Тождество и личность выражаются в виде конфликта, даже в виде парадокса, в виде вопроса, задаваемого с тревогой слепцом, блуждающим в темноте. Маргарита Наваррская в «Зеркале распятого Иисуса» с ужасом приходит к выводу, что плохо знает саму себя35
и что ей следует дождаться, когда свет истины ударит ей прямо в лицо, чтобы она смогла познать себя такой, какая она есть и какой ее знают другие.
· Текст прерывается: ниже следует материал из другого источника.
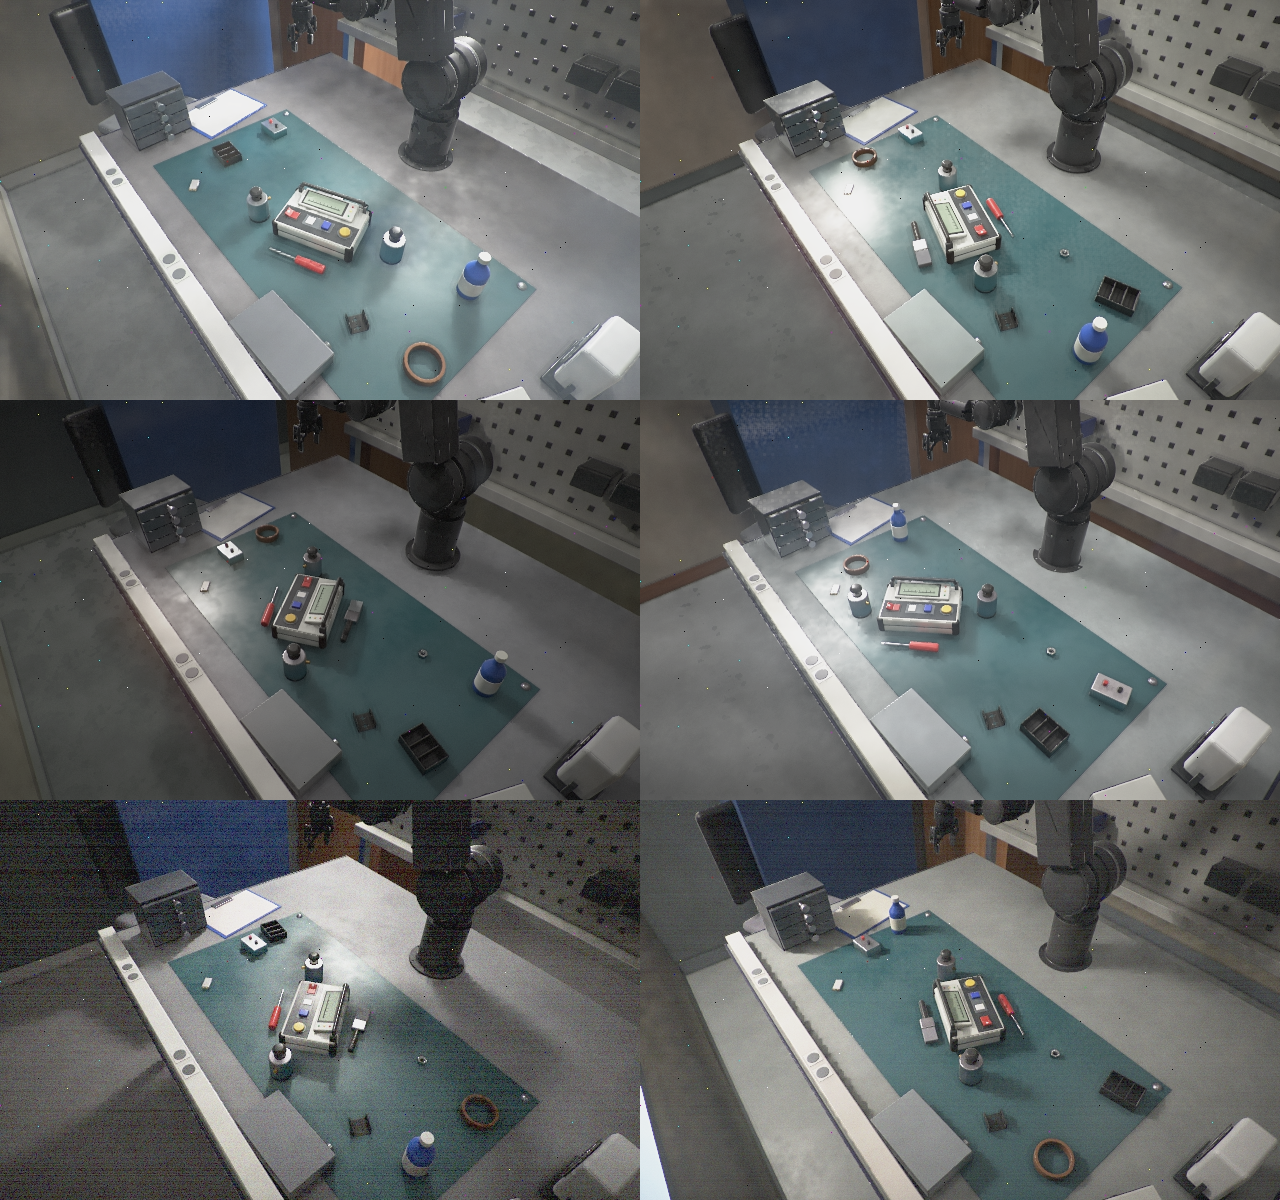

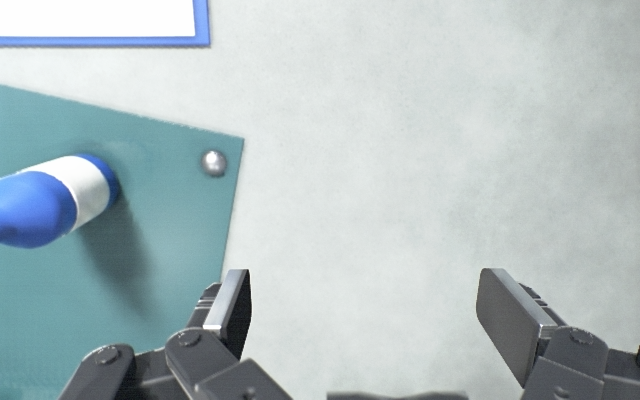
Подобно тому, как Дюрер, чтобы познать себя, рисует себя в виде Христа в «Страстях Господних», чтобы иметь возможность рассмотреть себя в этом отражении (1522 г., Бремен), Маргарита желала видеть себя в момент смерти в образе Христа, каким он предстает в час испытаний, т. е. в час Страстей Христовых. «Мне надобно узреть мое бренное тело, запятнанное грязью, принявшее форму, подобную форме Господа нашего»36. В этом скорбном зеркале агонизирующего Христа отверженная всеми грешница, страдающая проказой, узнает свое истинное лицо.Эти окрашенные страхом и беспокойным томлением искания, совершаемые Маргаритой Наваррской в сумеречном свете, излучаемым зеркалом, унаследованным в том виде, в котором оно существовало в учении апостола Павла, в мистическом опыте Терезы Авильской превращаются в утверждение транспарентности, т. е. прозрачности светопроницаемости всякого существа, и в утверждение того, что всякое существо способно само испускать лучи света. Тереза Авильская дерзнула написать свою автобиографию, и в этой дерзости она превзошла даже Дюрера, написавшего свой автопортрет, ибо она — женщина, т. е. существо, коему предписано быть более смиренным, чем мужчине, и она в этой автобиографии описала процесс слияния лиц и образов, происходящий в зеркале: «Моя душа вся целиком предстала передо мной в форме светлого зеркала, и все в нем было ясно и лучезарно. В центре узрела я Господа нашего Иисуса Христа в том виде, в коем Он является мне обычно. Во всех частях и частицах моей души я видела его отражение, как в зеркале, но я бы не смогла сказать, каким образом все это происходило»37
. Зеркало для Терезы Авильской представляет собой ту точку соединения двух миров, в которой видимое лицо обретает черты лица невидимого в реверсивности, т. е. в обратимости взора, преисполненного любви.Зеркало эпохи Возрождения предлагает себя в качестве соучастника встречи, столкновения, поединка и слияния человека с самим собой, в качестве места, где происходит внутренний диалог. Зеркало-око гуманиста представляет собой точку и угол зрения на мир, и в то же время оно продолжает располагаться в системе связей, соответствий и аналогий. Такой мыслитель, как Бовель (являвшийся последователем и продолжателем идей Николая Кузанского), давал определение человеческому существу с точки зрения деятельности его рассудка (разума), способного «вновь овладеть» материальным миром, чтобы опять отправить его творцу, рассудка, способного обратиться к самому себе, чтобы достичь собственного концепта, т. е. постичь самое себя38
. Будучи вне мира и в мире, отдельным от мира и в то же время взаимосвязанным с ним, оно одновременно является оком всевидящим и зеркалом всеотражающим. Подобно тому, как двойствен мир, частично материальный, частично невещественный, человек, каким видел его Бовель, обладал двойным взглядом, и один из них познавал самого человека, а второй познавал мир, и таким образом одна часть зрения как бы познавала другую. И именно потому что человек в соответствии с этими воззрениями был способен проникнуть разумом в свою противоположность, он и мог перейти от простого растительного или животного существования к осознанию самого себя и к постижению себя. Таким образом вырастал и совершенствовался «мудрец», т. е. человек образованный, культурный, являвшийся двойником или отражением человека природного, т. е. того, кого мы называем «дитя природы».